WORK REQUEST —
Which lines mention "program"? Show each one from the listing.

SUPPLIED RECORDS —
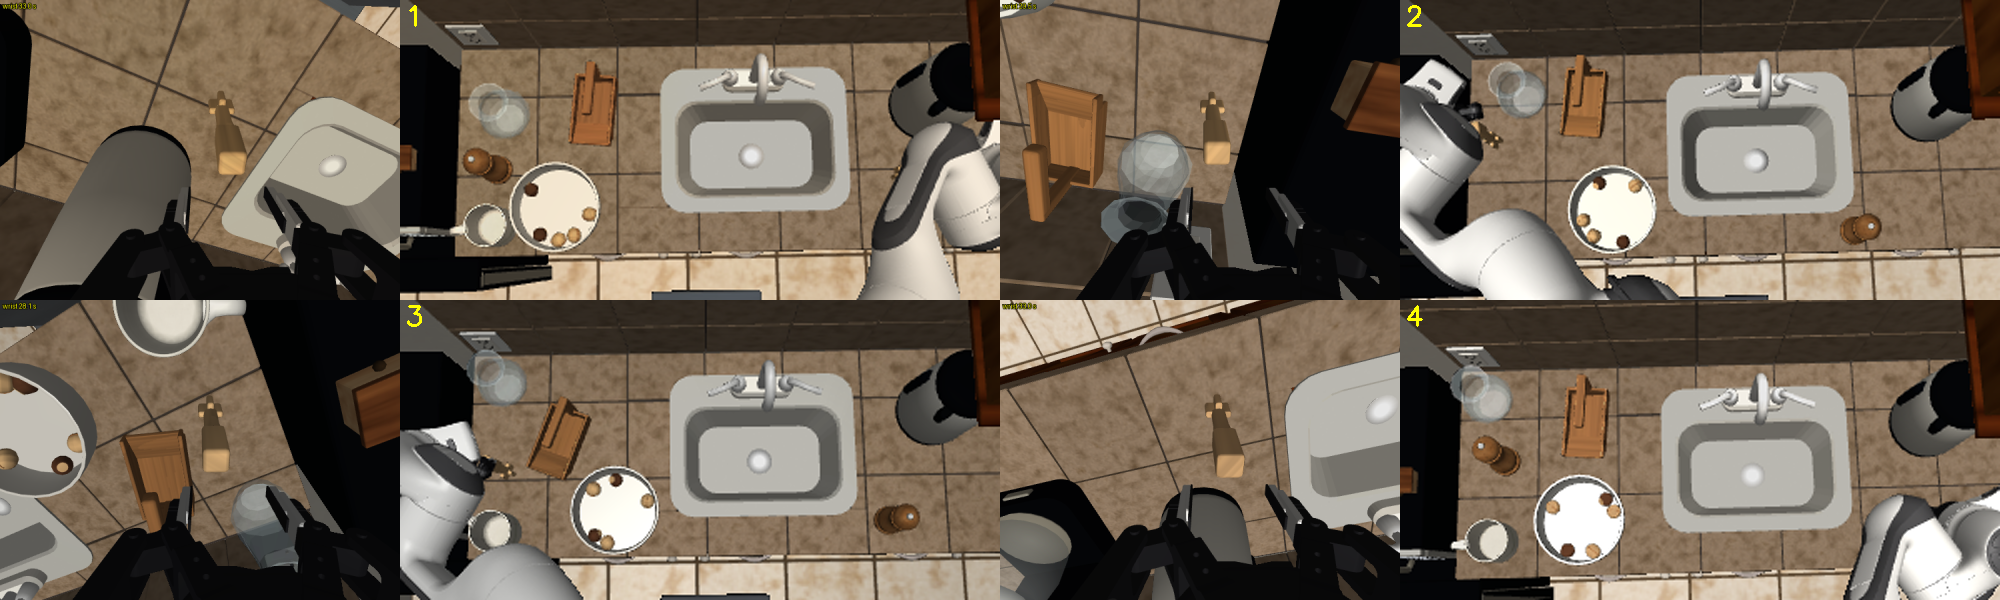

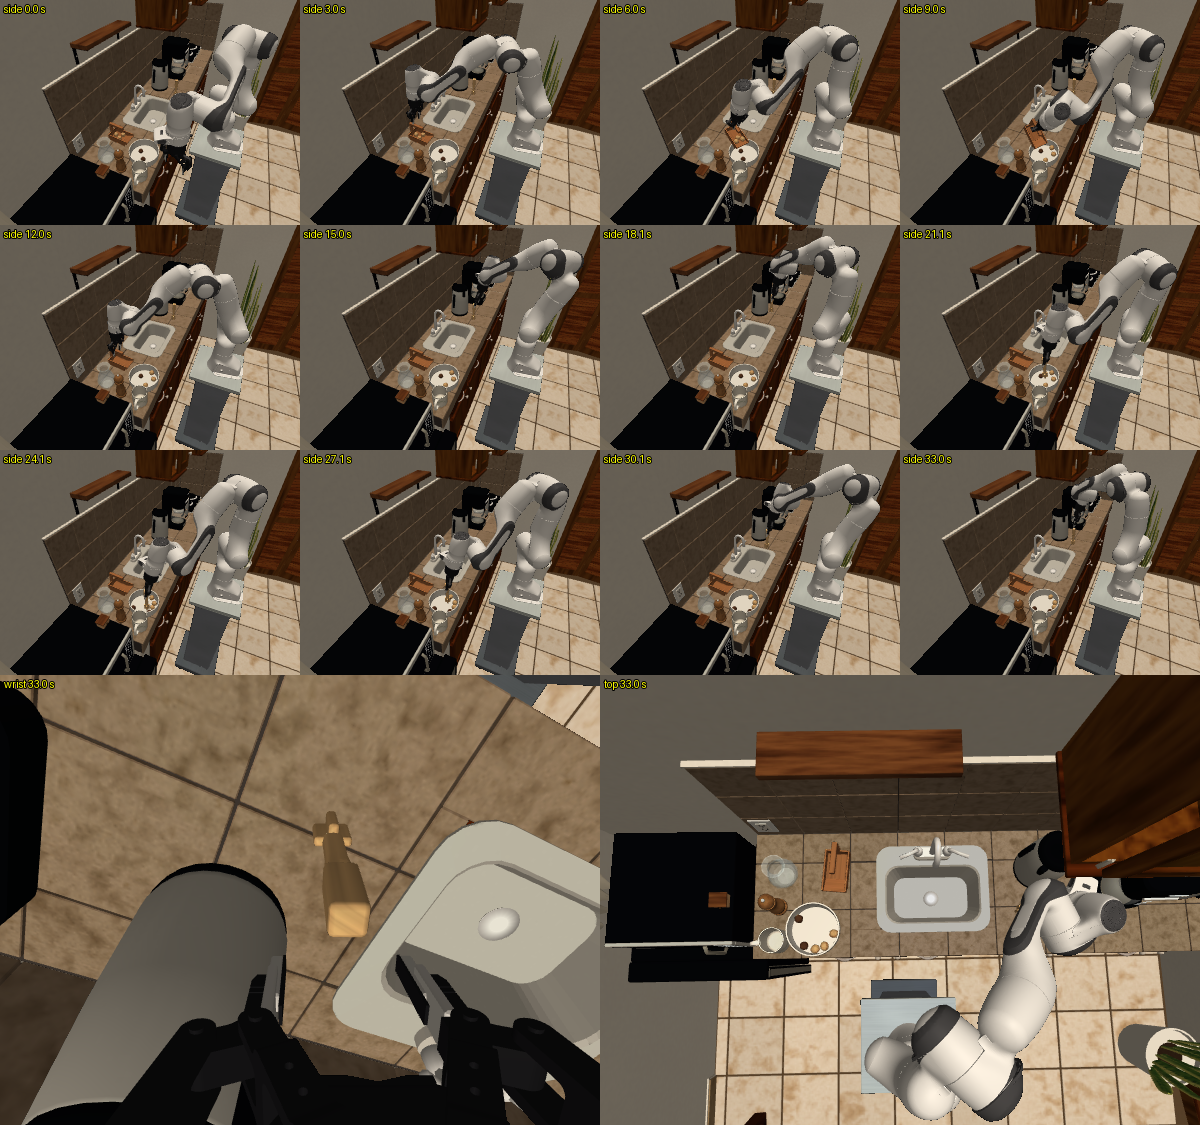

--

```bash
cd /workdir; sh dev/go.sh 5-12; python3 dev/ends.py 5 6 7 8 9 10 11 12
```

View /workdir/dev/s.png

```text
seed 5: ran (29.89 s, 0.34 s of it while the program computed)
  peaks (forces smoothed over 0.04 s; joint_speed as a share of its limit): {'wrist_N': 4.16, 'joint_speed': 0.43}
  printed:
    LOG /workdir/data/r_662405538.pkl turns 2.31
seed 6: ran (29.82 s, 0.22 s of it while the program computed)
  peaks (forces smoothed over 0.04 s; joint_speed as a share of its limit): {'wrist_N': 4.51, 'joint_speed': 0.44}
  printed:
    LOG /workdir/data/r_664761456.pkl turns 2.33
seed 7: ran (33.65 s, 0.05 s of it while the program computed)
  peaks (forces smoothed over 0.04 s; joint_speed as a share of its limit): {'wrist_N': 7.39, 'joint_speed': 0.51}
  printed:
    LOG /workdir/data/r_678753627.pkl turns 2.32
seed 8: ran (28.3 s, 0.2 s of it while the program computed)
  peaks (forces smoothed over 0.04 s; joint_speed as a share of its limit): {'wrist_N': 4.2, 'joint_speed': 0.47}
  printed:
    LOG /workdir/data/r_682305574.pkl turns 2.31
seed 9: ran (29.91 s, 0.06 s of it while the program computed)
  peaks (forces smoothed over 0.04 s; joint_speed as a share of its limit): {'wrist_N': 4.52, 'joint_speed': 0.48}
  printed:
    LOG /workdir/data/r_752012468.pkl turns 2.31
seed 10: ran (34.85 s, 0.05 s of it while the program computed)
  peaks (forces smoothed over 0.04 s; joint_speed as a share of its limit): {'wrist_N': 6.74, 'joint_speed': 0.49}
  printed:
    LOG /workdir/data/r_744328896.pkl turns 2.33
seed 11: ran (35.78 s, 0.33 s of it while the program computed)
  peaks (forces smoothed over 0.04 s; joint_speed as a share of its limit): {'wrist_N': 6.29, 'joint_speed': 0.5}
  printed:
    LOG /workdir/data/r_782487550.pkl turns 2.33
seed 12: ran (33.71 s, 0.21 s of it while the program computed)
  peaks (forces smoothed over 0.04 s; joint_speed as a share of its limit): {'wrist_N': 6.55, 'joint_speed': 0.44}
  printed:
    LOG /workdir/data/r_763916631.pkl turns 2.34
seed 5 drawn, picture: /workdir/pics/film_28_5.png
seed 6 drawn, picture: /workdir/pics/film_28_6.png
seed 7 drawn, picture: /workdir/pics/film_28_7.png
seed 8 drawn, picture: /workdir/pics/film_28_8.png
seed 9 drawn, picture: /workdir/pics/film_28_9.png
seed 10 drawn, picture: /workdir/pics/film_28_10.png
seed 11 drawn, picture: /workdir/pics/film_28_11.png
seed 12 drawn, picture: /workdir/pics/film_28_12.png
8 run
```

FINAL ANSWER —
seed 5: ran (29.89 s, 0.34 s of it while the program computed)
seed 6: ran (29.82 s, 0.22 s of it while the program computed)
seed 7: ran (33.65 s, 0.05 s of it while the program computed)
seed 8: ran (28.3 s, 0.2 s of it while the program computed)
seed 9: ran (29.91 s, 0.06 s of it while the program computed)
seed 10: ran (34.85 s, 0.05 s of it while the program computed)
seed 11: ran (35.78 s, 0.33 s of it while the program computed)
seed 12: ran (33.71 s, 0.21 s of it while the program computed)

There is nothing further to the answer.